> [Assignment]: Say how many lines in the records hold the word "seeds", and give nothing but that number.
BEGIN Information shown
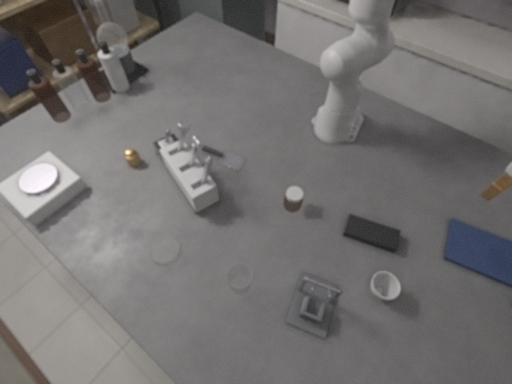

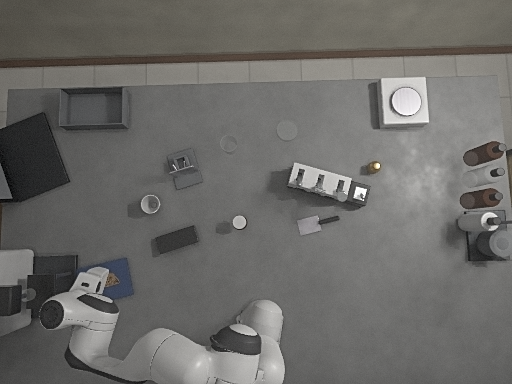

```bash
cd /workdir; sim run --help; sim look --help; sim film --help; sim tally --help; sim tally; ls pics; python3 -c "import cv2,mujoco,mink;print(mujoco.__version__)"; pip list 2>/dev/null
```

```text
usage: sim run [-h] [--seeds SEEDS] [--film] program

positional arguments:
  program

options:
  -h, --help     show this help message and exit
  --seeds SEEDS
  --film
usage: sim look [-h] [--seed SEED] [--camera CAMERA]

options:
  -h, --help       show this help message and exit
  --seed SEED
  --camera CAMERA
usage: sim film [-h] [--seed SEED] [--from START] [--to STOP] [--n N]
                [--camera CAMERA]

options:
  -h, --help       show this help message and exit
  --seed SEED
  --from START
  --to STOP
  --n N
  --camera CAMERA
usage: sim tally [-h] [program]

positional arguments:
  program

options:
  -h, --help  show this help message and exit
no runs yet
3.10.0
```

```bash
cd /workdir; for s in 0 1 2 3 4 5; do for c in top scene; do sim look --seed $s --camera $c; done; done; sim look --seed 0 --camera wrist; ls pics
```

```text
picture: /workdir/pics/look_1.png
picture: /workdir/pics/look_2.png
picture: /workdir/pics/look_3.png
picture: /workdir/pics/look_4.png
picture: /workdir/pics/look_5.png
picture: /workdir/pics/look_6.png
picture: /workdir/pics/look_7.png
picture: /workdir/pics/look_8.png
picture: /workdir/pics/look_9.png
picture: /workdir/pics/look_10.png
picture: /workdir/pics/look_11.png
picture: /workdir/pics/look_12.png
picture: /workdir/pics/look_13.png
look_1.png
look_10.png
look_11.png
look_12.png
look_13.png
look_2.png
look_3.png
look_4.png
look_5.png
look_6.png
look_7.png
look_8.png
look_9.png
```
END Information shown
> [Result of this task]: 2